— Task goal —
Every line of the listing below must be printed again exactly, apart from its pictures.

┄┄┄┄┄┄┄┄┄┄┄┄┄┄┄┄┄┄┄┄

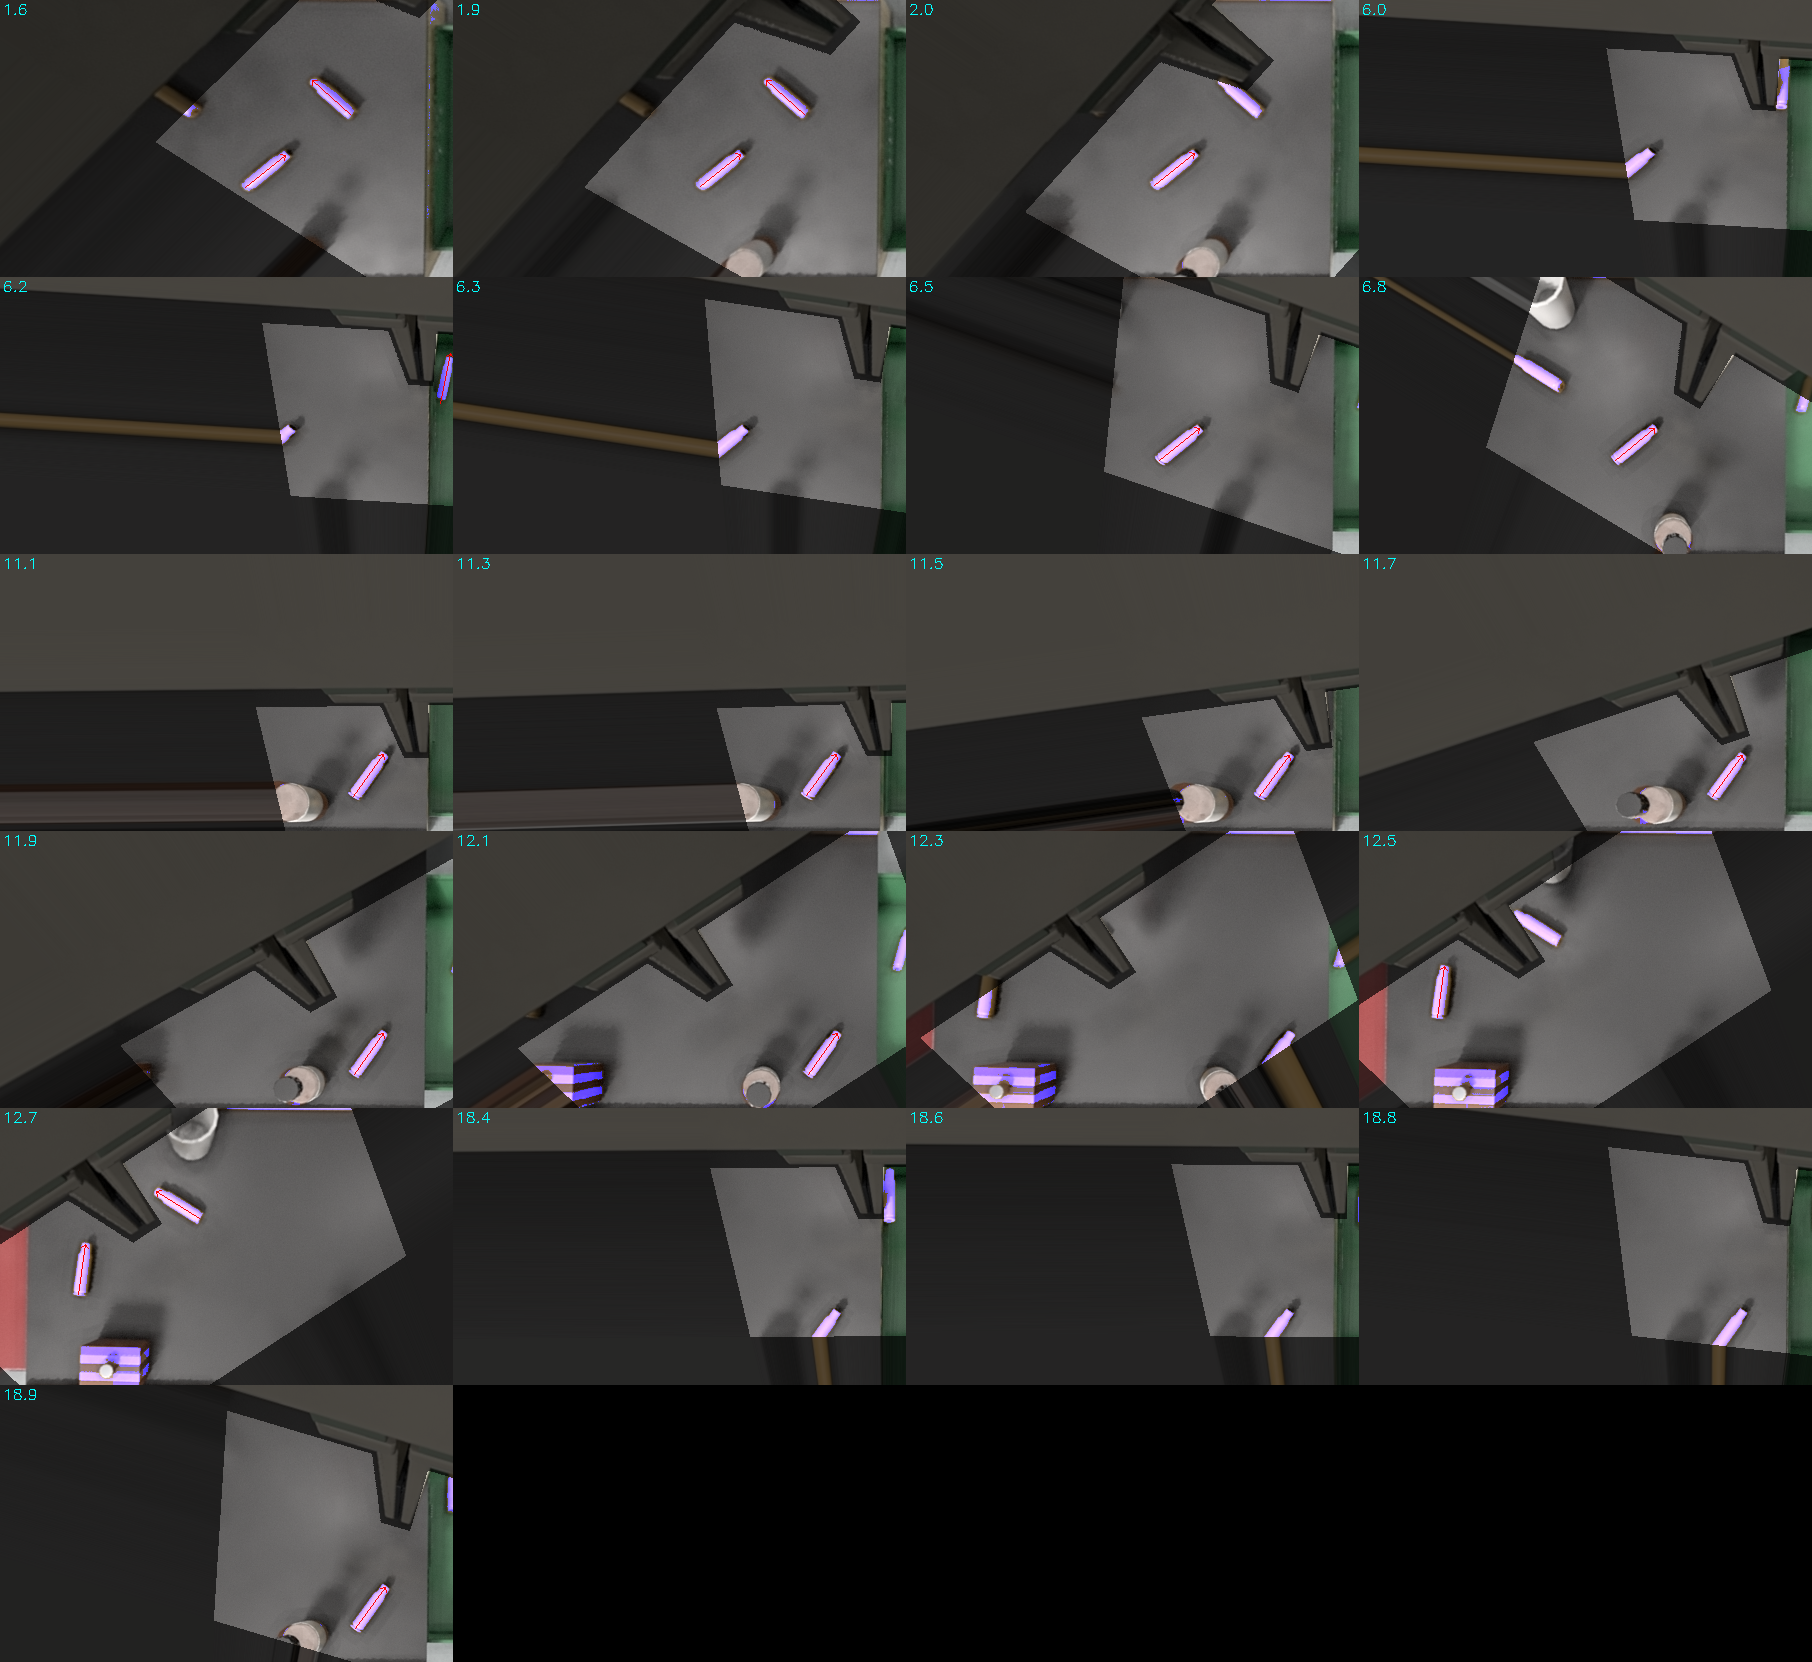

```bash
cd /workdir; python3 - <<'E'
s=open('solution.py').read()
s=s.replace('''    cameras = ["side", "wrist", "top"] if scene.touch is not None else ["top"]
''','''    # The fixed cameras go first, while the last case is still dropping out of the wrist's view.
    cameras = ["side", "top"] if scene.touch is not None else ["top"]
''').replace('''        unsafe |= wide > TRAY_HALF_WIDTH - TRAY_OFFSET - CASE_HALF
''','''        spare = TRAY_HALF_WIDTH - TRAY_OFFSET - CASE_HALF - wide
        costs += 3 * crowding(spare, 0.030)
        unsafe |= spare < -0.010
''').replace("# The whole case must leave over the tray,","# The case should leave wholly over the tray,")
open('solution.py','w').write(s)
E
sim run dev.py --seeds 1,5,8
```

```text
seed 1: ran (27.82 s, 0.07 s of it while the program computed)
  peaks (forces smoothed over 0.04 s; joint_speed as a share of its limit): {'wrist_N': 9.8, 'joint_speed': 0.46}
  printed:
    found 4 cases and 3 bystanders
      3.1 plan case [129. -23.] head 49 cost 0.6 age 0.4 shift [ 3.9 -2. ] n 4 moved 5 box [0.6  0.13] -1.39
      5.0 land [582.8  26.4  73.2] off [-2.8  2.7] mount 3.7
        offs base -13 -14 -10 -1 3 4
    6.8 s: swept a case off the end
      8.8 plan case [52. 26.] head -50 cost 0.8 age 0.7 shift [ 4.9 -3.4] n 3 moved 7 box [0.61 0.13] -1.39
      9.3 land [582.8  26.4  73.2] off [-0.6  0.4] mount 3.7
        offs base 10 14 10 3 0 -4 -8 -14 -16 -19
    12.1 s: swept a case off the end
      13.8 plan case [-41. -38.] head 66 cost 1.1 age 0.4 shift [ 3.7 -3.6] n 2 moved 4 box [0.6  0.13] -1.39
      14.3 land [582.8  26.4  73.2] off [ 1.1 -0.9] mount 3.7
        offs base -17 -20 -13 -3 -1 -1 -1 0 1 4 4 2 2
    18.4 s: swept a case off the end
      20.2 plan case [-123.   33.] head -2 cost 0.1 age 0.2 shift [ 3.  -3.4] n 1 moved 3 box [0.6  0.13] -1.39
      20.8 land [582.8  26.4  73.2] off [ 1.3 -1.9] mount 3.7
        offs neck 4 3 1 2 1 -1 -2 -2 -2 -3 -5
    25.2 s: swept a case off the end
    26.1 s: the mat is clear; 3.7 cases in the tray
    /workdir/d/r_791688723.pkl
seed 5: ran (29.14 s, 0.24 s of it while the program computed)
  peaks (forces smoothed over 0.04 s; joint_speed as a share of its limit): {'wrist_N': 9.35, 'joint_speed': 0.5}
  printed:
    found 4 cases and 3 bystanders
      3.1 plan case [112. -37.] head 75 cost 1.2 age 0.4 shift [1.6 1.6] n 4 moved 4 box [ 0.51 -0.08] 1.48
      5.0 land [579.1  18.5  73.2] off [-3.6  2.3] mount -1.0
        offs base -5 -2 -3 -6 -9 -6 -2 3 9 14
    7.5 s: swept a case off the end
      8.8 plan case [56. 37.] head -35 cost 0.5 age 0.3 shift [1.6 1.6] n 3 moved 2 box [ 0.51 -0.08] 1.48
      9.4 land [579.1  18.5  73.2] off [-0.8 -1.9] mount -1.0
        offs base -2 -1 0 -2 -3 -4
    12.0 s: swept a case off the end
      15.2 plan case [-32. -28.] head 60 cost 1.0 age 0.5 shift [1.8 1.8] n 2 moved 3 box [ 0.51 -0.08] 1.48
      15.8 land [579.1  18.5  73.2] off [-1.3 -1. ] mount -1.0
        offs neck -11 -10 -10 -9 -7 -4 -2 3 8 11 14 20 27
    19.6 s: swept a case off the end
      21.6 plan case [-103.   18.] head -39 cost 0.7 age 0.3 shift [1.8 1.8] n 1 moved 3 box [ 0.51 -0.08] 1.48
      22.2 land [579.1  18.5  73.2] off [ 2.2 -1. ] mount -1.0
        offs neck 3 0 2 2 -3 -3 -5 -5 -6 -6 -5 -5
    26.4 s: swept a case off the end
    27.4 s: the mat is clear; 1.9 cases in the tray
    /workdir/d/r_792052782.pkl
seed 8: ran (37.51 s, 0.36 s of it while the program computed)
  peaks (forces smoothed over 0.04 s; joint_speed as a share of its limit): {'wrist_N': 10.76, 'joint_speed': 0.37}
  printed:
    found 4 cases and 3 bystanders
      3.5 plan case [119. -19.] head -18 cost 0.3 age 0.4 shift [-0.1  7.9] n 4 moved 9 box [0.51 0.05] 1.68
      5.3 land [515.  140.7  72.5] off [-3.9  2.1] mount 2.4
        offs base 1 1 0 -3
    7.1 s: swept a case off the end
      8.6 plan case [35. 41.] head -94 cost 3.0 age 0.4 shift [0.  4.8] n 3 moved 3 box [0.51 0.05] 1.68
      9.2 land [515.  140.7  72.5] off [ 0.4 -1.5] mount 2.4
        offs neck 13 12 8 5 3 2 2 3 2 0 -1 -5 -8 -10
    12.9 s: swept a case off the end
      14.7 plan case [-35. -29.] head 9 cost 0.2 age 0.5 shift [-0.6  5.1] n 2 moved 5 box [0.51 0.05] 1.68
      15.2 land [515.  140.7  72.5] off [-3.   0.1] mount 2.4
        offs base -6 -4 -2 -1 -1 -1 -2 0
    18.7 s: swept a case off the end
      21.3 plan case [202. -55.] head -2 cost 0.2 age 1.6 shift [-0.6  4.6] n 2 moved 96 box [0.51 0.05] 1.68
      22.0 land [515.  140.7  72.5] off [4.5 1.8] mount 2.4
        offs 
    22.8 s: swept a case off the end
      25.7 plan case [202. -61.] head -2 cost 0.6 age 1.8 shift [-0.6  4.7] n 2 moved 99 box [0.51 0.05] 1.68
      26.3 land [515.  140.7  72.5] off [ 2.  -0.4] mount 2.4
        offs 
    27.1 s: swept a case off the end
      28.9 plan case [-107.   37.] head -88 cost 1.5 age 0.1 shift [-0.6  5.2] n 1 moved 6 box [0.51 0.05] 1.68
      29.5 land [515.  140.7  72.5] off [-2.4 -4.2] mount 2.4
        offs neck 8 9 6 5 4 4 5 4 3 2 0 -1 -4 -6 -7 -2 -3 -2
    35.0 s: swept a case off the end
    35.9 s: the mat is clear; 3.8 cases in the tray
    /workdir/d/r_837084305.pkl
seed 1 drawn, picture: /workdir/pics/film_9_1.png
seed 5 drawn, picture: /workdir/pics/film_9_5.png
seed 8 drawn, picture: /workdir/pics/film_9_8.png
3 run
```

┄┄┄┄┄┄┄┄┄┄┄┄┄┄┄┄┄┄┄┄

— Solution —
```bash
cd /workdir; python3 - <<'E'
s=open('solution.py').read()
s=s.replace('''    cameras = ["side", "wrist", "top"] if scene.touch is not None else ["top"]
''','''    # The fixed cameras go first, while the last case is still dropping out of the wrist's view.
    cameras = ["side", "top"] if scene.touch is not None else ["top"]
''').replace('''        unsafe |= wide > TRAY_HALF_WIDTH - TRAY_OFFSET - CASE_HALF
''','''        spare = TRAY_HALF_WIDTH - TRAY_OFFSET - CASE_HALF - wide
        costs += 3 * crowding(spare, 0.030)
        unsafe |= spare < -0.010
''').replace("# The whole case must leave over the tray,","# The case should leave wholly over the tray,")
open('solution.py','w').write(s)
E
sim run dev.py --seeds 1,5,8
```

```text
seed 1: ran (27.82 s, 0.07 s of it while the program computed)
  peaks (forces smoothed over 0.04 s; joint_speed as a share of its limit): {'wrist_N': 9.8, 'joint_speed': 0.46}
  printed:
    found 4 cases and 3 bystanders
      3.1 plan case [129. -23.] head 49 cost 0.6 age 0.4 shift [ 3.9 -2. ] n 4 moved 5 box [0.6  0.13] -1.39
      5.0 land [582.8  26.4  73.2] off [-2.8  2.7] mount 3.7
        offs base -13 -14 -10 -1 3 4
    6.8 s: swept a case off the end
      8.8 plan case [52. 26.] head -50 cost 0.8 age 0.7 shift [ 4.9 -3.4] n 3 moved 7 box [0.61 0.13] -1.39
      9.3 land [582.8  26.4  73.2] off [-0.6  0.4] mount 3.7
        offs base 10 14 10 3 0 -4 -8 -14 -16 -19
    12.1 s: swept a case off the end
      13.8 plan case [-41. -38.] head 66 cost 1.1 age 0.4 shift [ 3.7 -3.6] n 2 moved 4 box [0.6  0.13] -1.39
      14.3 land [582.8  26.4  73.2] off [ 1.1 -0.9] mount 3.7
        offs base -17 -20 -13 -3 -1 -1 -1 0 1 4 4 2 2
    18.4 s: swept a case off the end
      20.2 plan case [-123.   33.] head -2 cost 0.1 age 0.2 shift [ 3.  -3.4] n 1 moved 3 box [0.6  0.13] -1.39
      20.8 land [582.8  26.4  73.2] off [ 1.3 -1.9] mount 3.7
        offs neck 4 3 1 2 1 -1 -2 -2 -2 -3 -5
    25.2 s: swept a case off the end
    26.1 s: the mat is clear; 3.7 cases in the tray
    /workdir/d/r_791688723.pkl
seed 5: ran (29.14 s, 0.24 s of it while the program computed)
  peaks (forces smoothed over 0.04 s; joint_speed as a share of its limit): {'wrist_N': 9.35, 'joint_speed': 0.5}
  printed:
    found 4 cases and 3 bystanders
      3.1 plan case [112. -37.] head 75 cost 1.2 age 0.4 shift [1.6 1.6] n 4 moved 4 box [ 0.51 -0.08] 1.48
      5.0 land [579.1  18.5  73.2] off [-3.6  2.3] mount -1.0
        offs base -5 -2 -3 -6 -9 -6 -2 3 9 14
    7.5 s: swept a case off the end
      8.8 plan case [56. 37.] head -35 cost 0.5 age 0.3 shift [1.6 1.6] n 3 moved 2 box [ 0.51 -0.08] 1.48
      9.4 land [579.1  18.5  73.2] off [-0.8 -1.9] mount -1.0
        offs base -2 -1 0 -2 -3 -4
    12.0 s: swept a case off the end
      15.2 plan case [-32. -28.] head 60 cost 1.0 age 0.5 shift [1.8 1.8] n 2 moved 3 box [ 0.51 -0.08] 1.48
      15.8 land [579.1  18.5  73.2] off [-1.3 -1. ] mount -1.0
        offs neck -11 -10 -10 -9 -7 -4 -2 3 8 11 14 20 27
    19.6 s: swept a case off the end
      21.6 plan case [-103.   18.] head -39 cost 0.7 age 0.3 shift [1.8 1.8] n 1 moved 3 box [ 0.51 -0.08] 1.48
      22.2 land [579.1  18.5  73.2] off [ 2.2 -1. ] mount -1.0
        offs neck 3 0 2 2 -3 -3 -5 -5 -6 -6 -5 -5
    26.4 s: swept a case off the end
    27.4 s: the mat is clear; 1.9 cases in the tray
    /workdir/d/r_792052782.pkl
seed 8: ran (37.51 s, 0.36 s of it while the program computed)
  peaks (forces smoothed over 0.04 s; joint_speed as a share of its limit): {'wrist_N': 10.76, 'joint_speed': 0.37}
  printed:
    found 4 cases and 3 bystanders
      3.5 plan case [119. -19.] head -18 cost 0.3 age 0.4 shift [-0.1  7.9] n 4 moved 9 box [0.51 0.05] 1.68
      5.3 land [515.  140.7  72.5] off [-3.9  2.1] mount 2.4
        offs base 1 1 0 -3
    7.1 s: swept a case off the end
      8.6 plan case [35. 41.] head -94 cost 3.0 age 0.4 shift [0.  4.8] n 3 moved 3 box [0.51 0.05] 1.68
      9.2 land [515.  140.7  72.5] off [ 0.4 -1.5] mount 2.4
        offs neck 13 12 8 5 3 2 2 3 2 0 -1 -5 -8 -10
    12.9 s: swept a case off the end
      14.7 plan case [-35. -29.] head 9 cost 0.2 age 0.5 shift [-0.6  5.1] n 2 moved 5 box [0.51 0.05] 1.68
      15.2 land [515.  140.7  72.5] off [-3.   0.1] mount 2.4
        offs base -6 -4 -2 -1 -1 -1 -2 0
    18.7 s: swept a case off the end
      21.3 plan case [202. -55.] head -2 cost 0.2 age 1.6 shift [-0.6  4.6] n 2 moved 96 box [0.51 0.05] 1.68
      22.0 land [515.  140.7  72.5] off [4.5 1.8] mount 2.4
        offs 
    22.8 s: swept a case off the end
      25.7 plan case [202. -61.] head -2 cost 0.6 age 1.8 shift [-0.6  4.7] n 2 moved 99 box [0.51 0.05] 1.68
      26.3 land [515.  140.7  72.5] off [ 2.  -0.4] mount 2.4
        offs 
    27.1 s: swept a case off the end
      28.9 plan case [-107.   37.] head -88 cost 1.5 age 0.1 shift [-0.6  5.2] n 1 moved 6 box [0.51 0.05] 1.68
      29.5 land [515.  140.7  72.5] off [-2.4 -4.2] mount 2.4
        offs neck 8 9 6 5 4 4 5 4 3 2 0 -1 -4 -6 -7 -2 -3 -2
    35.0 s: swept a case off the end
    35.9 s: the mat is clear; 3.8 cases in the tray
    /workdir/d/r_837084305.pkl
seed 1 drawn, picture: /workdir/pics/film_9_1.png
seed 5 drawn, picture: /workdir/pics/film_9_5.png
seed 8 drawn, picture: /workdir/pics/film_9_8.png
3 run
```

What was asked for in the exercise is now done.